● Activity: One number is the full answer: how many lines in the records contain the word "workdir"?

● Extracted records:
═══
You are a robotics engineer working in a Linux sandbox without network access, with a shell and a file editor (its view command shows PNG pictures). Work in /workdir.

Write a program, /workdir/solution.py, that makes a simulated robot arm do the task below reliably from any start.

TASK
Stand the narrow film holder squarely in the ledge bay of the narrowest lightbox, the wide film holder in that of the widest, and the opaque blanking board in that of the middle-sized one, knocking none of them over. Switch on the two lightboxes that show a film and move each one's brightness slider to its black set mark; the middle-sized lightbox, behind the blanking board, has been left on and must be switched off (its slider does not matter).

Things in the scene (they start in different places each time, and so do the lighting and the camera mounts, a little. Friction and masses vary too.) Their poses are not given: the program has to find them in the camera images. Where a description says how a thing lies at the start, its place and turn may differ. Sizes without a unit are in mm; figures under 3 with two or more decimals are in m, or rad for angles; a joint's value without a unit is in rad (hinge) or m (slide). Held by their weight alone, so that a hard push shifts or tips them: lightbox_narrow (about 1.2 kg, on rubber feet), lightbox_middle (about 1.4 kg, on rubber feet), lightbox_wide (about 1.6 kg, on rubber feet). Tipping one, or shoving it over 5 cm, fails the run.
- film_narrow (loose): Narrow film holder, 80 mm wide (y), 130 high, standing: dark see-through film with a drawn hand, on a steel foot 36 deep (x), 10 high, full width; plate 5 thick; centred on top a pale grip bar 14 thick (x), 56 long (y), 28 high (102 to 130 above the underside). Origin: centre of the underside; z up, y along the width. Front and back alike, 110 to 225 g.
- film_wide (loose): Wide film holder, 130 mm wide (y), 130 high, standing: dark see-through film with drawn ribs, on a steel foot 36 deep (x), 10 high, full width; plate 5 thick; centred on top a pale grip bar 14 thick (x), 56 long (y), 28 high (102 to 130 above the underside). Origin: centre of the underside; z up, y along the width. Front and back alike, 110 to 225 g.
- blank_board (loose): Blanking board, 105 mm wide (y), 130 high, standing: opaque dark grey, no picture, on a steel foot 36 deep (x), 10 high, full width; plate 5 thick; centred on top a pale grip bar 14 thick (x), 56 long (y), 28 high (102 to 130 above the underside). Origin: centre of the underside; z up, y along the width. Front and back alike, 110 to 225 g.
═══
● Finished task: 2